- Just home from the musical at school. They did Urinetown, and it was a weird story, but an interesting one and the production very well done. I found myself feeling awful that I had given homework to the kids in it. I found my self thinking that it was so much fun, that really that is all we should be doing all day long, and Ancient Civilization is crap in comparison.
- I also wished that the lead characters knew who I was so I could be popular and cool. There is something so on the outside about being a teacher. People like you, but they move on and have other teachers, and OH YEAH, THEY ARE TEENAGERS, WHY DO YOU WANT THEM TO THINK YOU ARE COOL. See. I’ confused. I think it is probably more about wishing that I could sing and dance all day, and be in that spazzy adrenaline excitement of a production.
- The only negative, and it really put a damper on my mood as I was leaving, was that I went backstage to find the director to congratulate her and some punk told me I wasn’t allowed back there. In a snippy fashion. Exsqueeze me? Three things punk: 1. Just because you are on the tech crew and wear a black shirt, doesn’t mean you are the boss of me; 2. I work here. I have keys. I can go where ever the hell I want. It is a privilege of my office that I can roam the school at will. 3. I am 42, you are 17. Mind your manners.
- Every night this week has been a night with meetings or things like the play. I don’t know why I am doing so many things. I used to have a handle on saying no, and now it seems I want to say yes, and participate in things, but I just don’t have enough time to do my work. OR hang out and not do much, which is important to me.
- I am tired and not making much sense.
January 31, 2008
January 29, 2008
- Finished the grading. Never ceases to amaze me how a kid who turns in very little, even having to be prompted to “bring something, anything, that you have written for the paper grade, no matter how little,” then asks can’t this 68.9 be rounded up to a 70.0. How about hell to the no? I jest, but it is actually really hard for me so say no, and I have managed over time to develop some defenses against rounding (I really feel like I give ample opportunities to turn in assignments late and eek out every possible point) like “It actually takes a lot of points to move up those tenths,” and “I only consider rounding if all of your assignments have been completed,” or “If you had added pictures to your essay, as was required, you wouldn’t have needed any rounding up,” but no matter what I say, no matter how well reasoned my argument and no matter how well the kid takes it, I still feel bad.
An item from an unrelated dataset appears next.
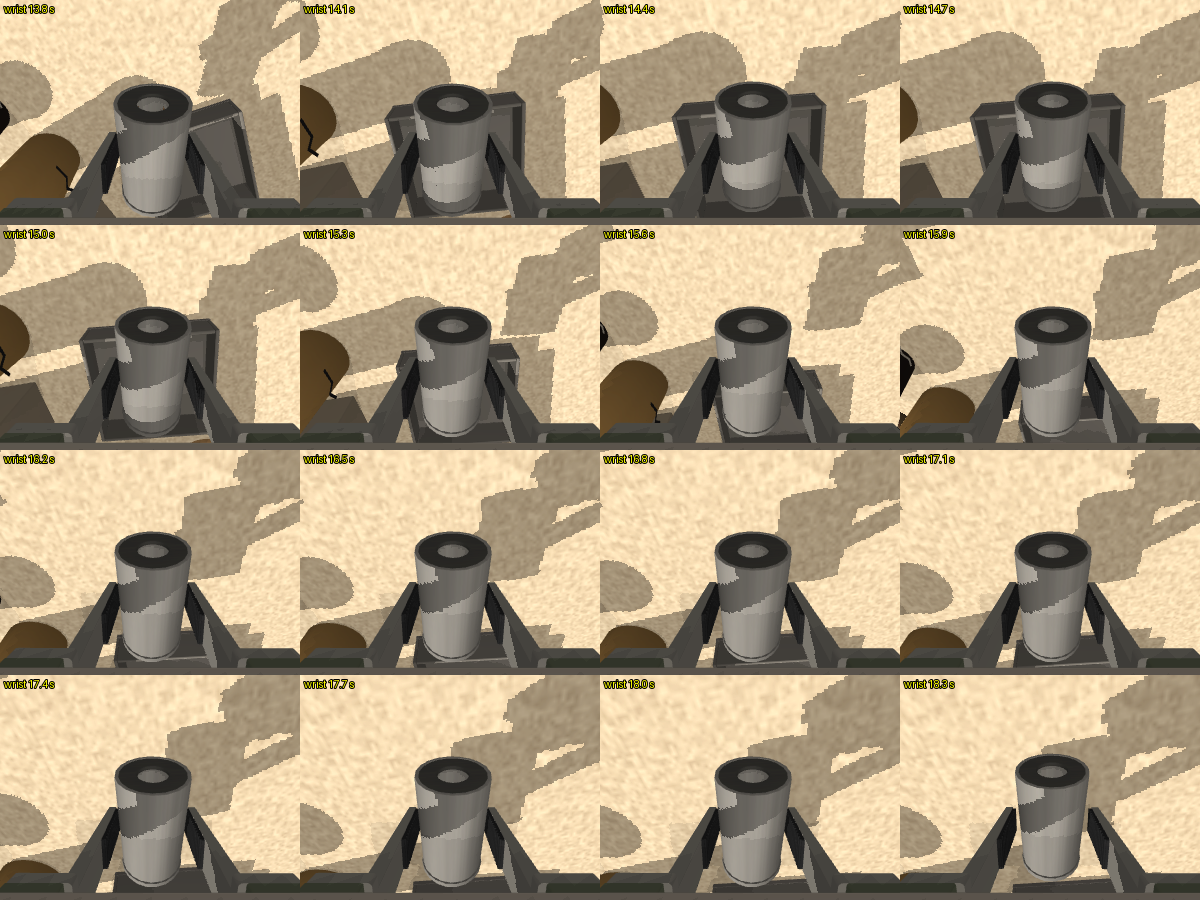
- Violet has been sneezing and so I took her to the vet. The vet says it is probably just a little cold, and to just keep an eye on her. Mr. Kevin who despises the vet is now hissing at her because she smells like vet.
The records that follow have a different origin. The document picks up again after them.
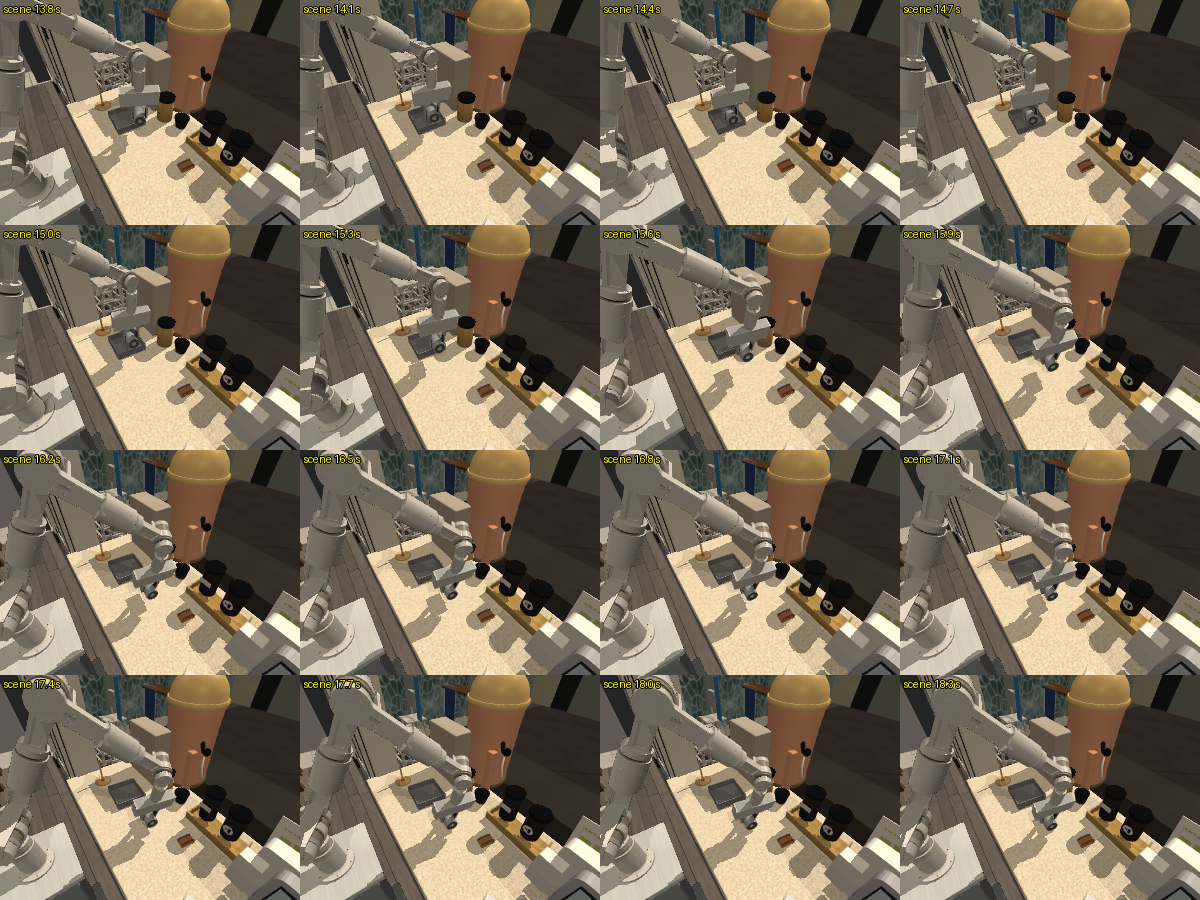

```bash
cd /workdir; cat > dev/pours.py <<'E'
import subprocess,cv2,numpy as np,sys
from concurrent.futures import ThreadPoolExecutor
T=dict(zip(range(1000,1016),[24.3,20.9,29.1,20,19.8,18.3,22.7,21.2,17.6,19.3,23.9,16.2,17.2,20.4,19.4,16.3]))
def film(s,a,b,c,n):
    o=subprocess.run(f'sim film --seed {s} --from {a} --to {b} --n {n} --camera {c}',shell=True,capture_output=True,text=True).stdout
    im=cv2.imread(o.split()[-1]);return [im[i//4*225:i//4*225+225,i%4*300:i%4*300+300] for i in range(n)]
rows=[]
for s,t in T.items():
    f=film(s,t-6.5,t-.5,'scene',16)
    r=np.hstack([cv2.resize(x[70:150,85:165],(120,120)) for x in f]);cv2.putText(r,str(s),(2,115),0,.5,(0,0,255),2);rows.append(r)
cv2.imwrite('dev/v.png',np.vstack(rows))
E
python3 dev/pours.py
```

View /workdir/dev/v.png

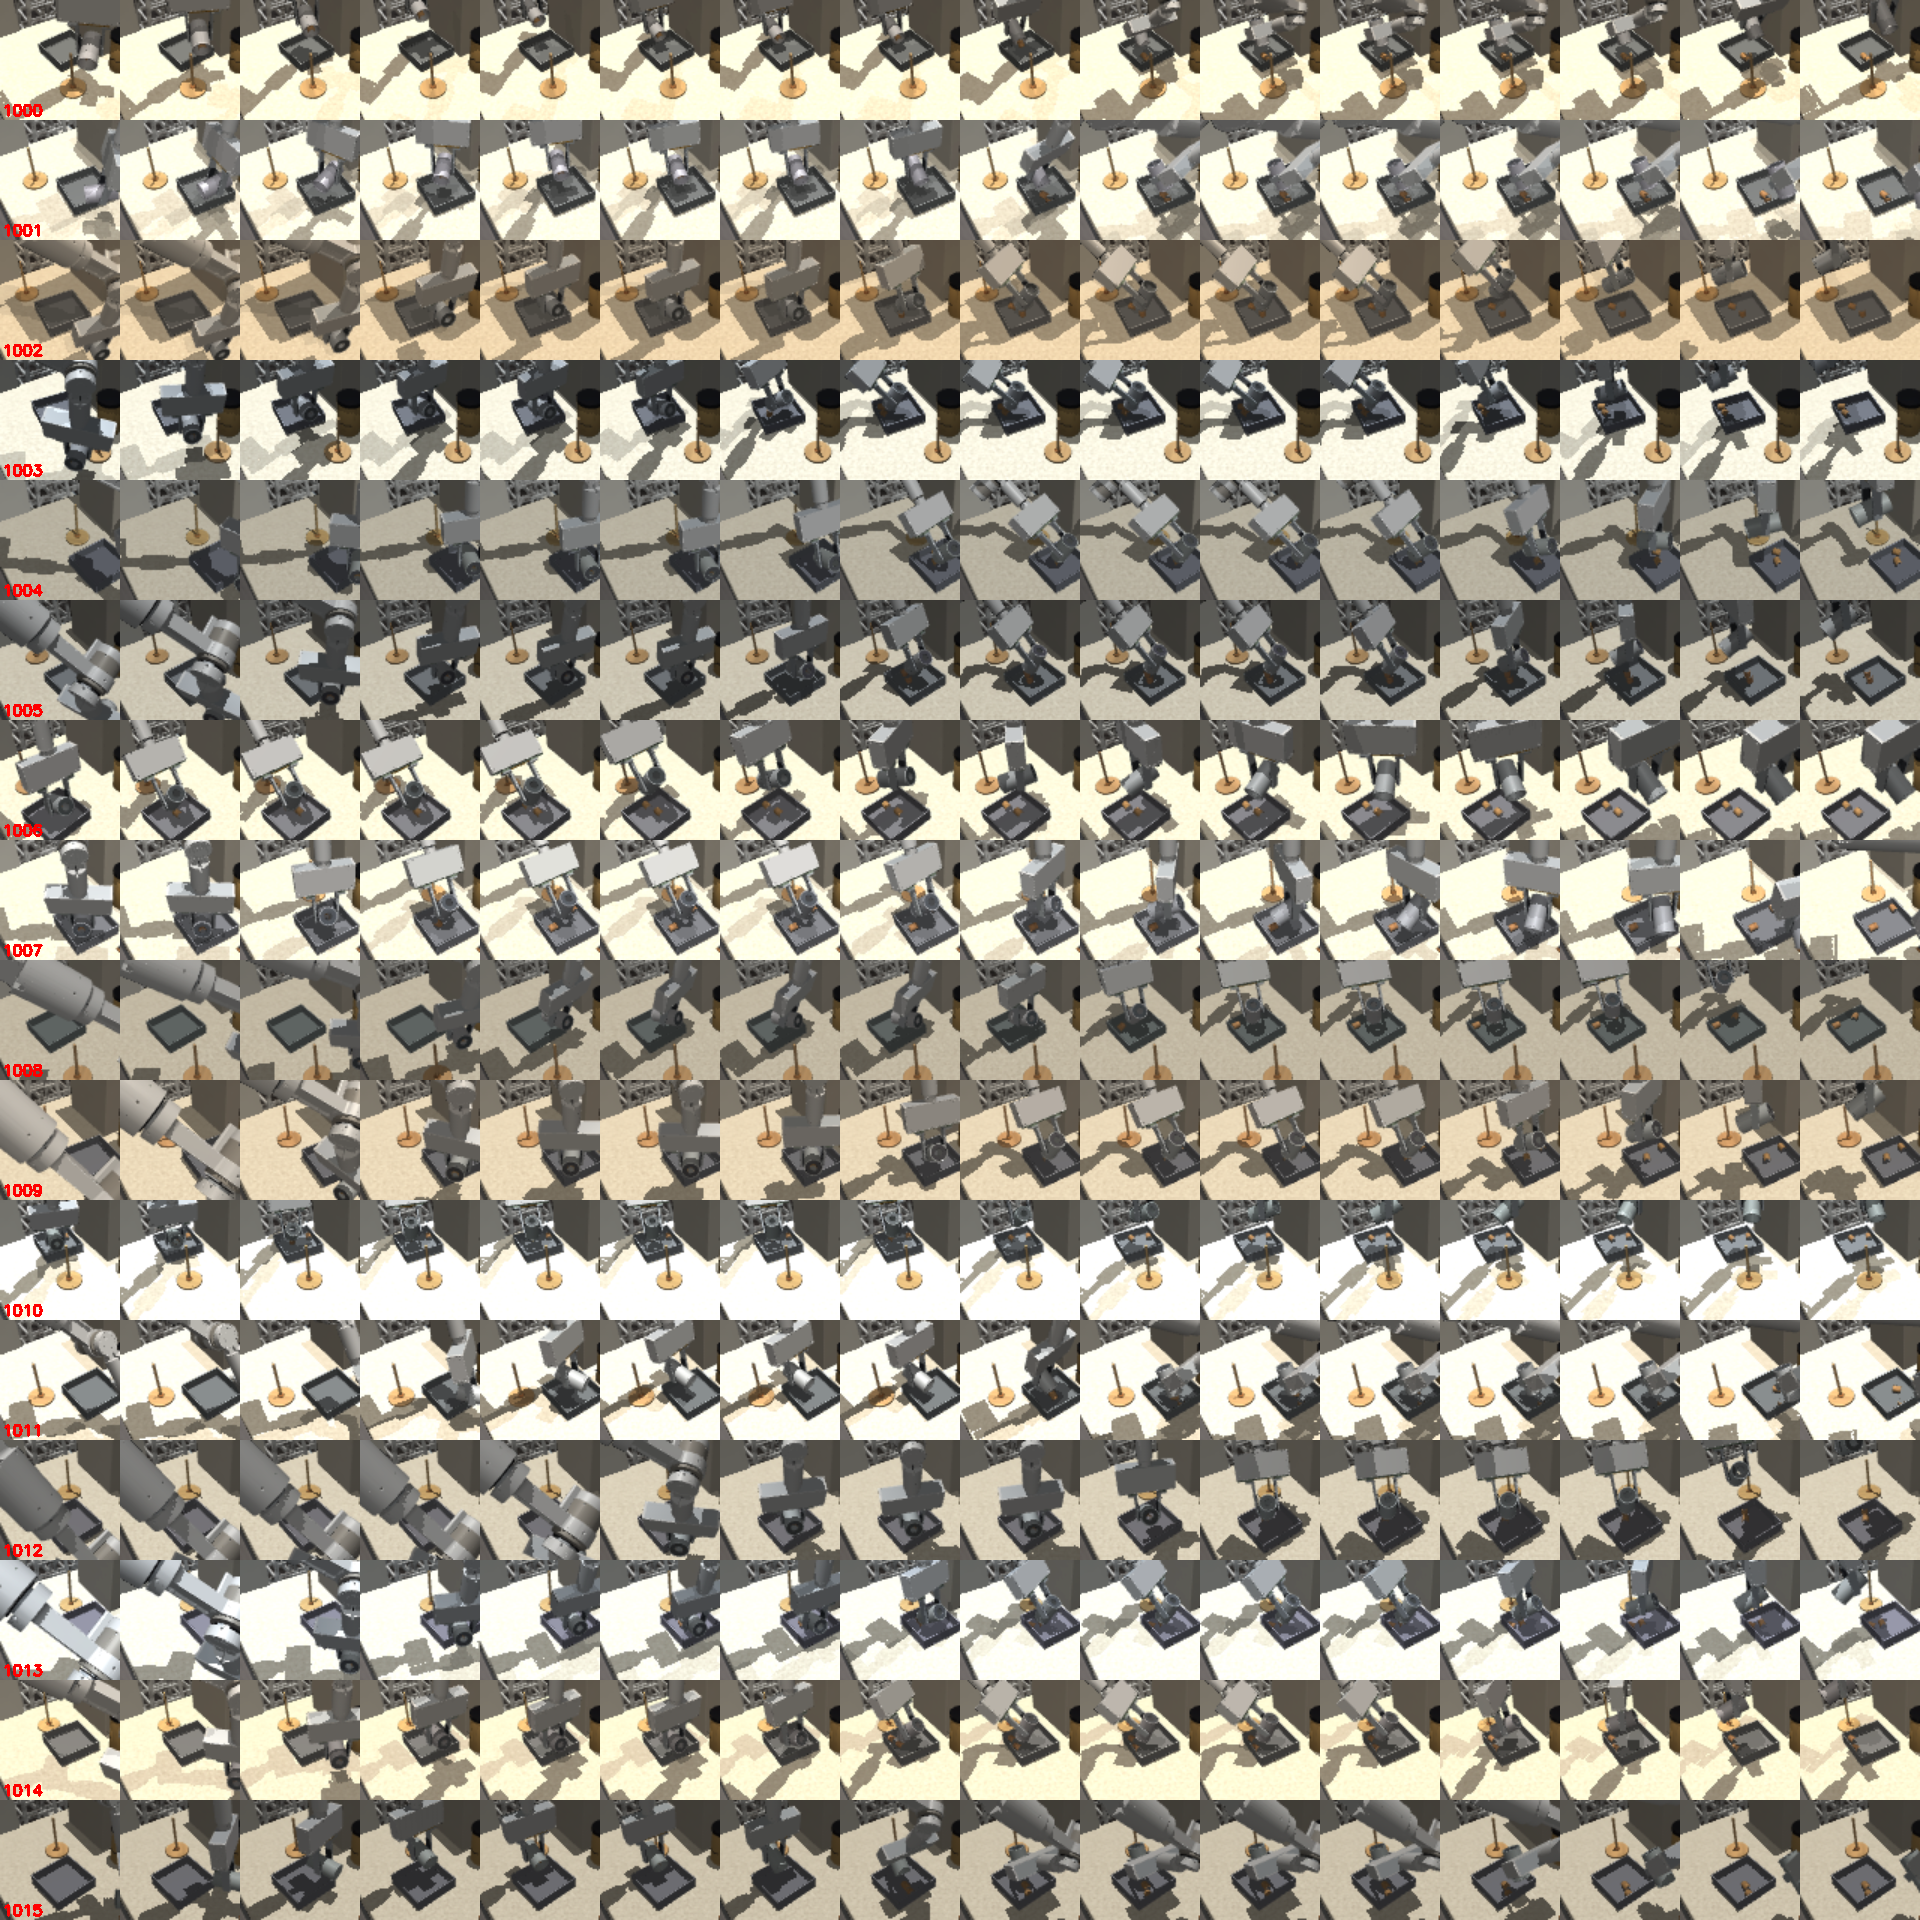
- I haven’t read a paper in weeks.
- Tomorrow is Wednesday coffee time, so maybe a peek at the paper will be possible. I don’t have an early class on Wednesday, so I have a sit and a coffee. Ali comes sometimes and that is fun. It is nice to have a little something took look forward to in the middle of the week.
January 28, 2008
- Excitement today was a power outage while everyone was doing their grades at school. Fortunately the grade program automatically saves, so I only lost a few things, and I had it written down anyway. But the break in the power gave me time to pick up a little and plan for tomorrow. I only have some papers to look over tonight and then enter tomorrow, and then I will be done with that.
- The only minor problem, is that I am feeling unsettled in my stomach and a little feverish in my head. I rarely get sick, so these feelings usually up and get nasty, but it is simply not allowed at this moment. I have to export my grades before 3 pm tomorrow. There can be no illness, thank you very much.
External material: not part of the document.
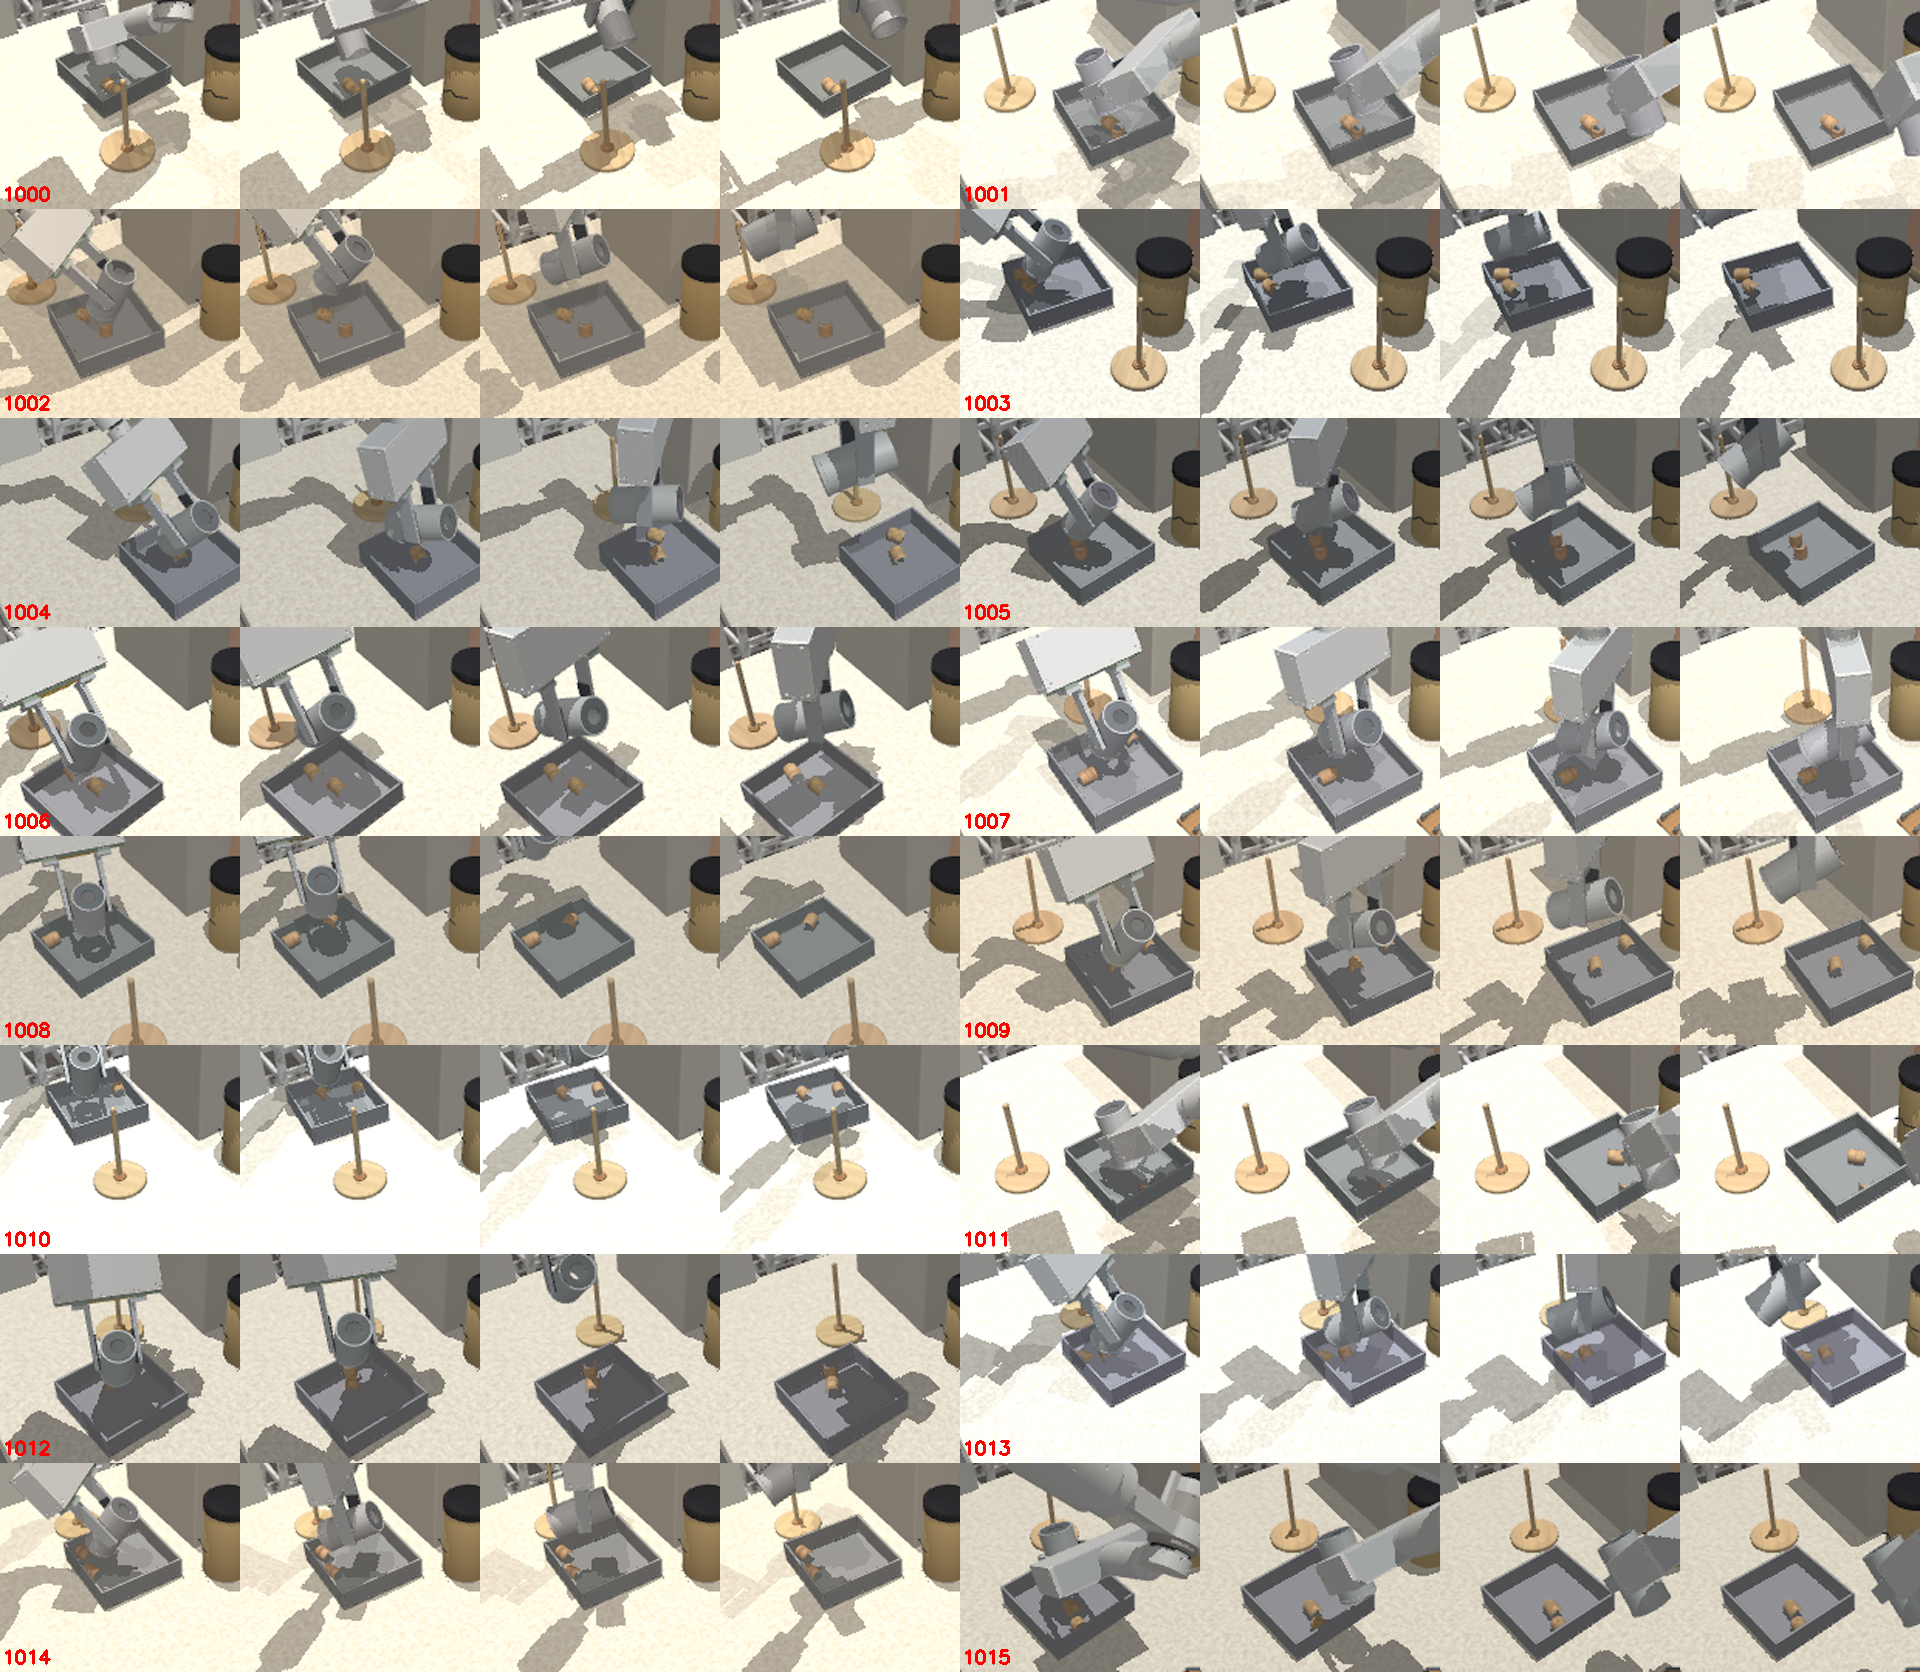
- One of the computers was delivered today, but neither Paul or I was home to take delivery, so I will have to go pick it up tomorrow. Of course I want to run out right now and get it, but I must grade. MUST. GRADE.
- I hate grading.
- Note to self. Write about the nice church history that CB wrote that was given out at the Annual Meeting.
January 27, 2008
- The church dinner last night was excellent. Old Merrow Hall was really gussied up and there was a good crowd. Then entertainment went very well, I thought, though the climax line from the voice from above was not on the mike, so it was hard to hear. Finally this morning I realized what I should have done. I should have grabbed my mike and said “Oh voice from above, We can’t hear you, you must be using the Nave sound system!” BWAH! (That’s actually funny, if you know our nave sound system stinks.)
- I am looking forward to sitting down with some PBS Jane Austen, and my knitting this evening.
- My 3×5 card organizational system is off to a great start. It is terribly nerdy, but really helped me stay focused yesterday when there was lots of running around and toting of fog machines, etc to be done.
- These days, I always seem to have a notable amount of lint and cat hair on my person. It is disturbing. I feel like Pig Pen from Peanuts.
- Jane Austen time. Break it down ya’ll. (Hammer Time reference.)
January 25, 2008
- What a great morning class! I did the Tai Chi lesson as a close out to the China unit, and the class of crazy chatty boys went along with it, some even liking it very much! Hooray! Is miracle! I wonder if I can get them to do yoga at the end of the India unit? It would be really eat if I could figure out an end event like that for all the units. I am already planning a morning of “the Spartan Workout” for Greece, where we will do running, sit-ups and push-ups…and then kill a man.
- Successful in the last class of the day too!
- So now I am hanging out at school until dance time. First priority is non-school: finish the script and handout for the show. After that grading I suppose. I sure do hate grading.
- In an inspired vision I remembered that I have a 3×5 card notebook. I think it could be an interesting sort of organizational thing. A page for things to do that day, and then pages for categories: home; church; school; projects; The cards in each of those can move to the today section on the day they need to get done. It is funny, I was given that 13 years ago as a gift from the teachers at the school at which I student taught, but I could never figure out how to use it, and then LO! Like a bolt from the blue I get it!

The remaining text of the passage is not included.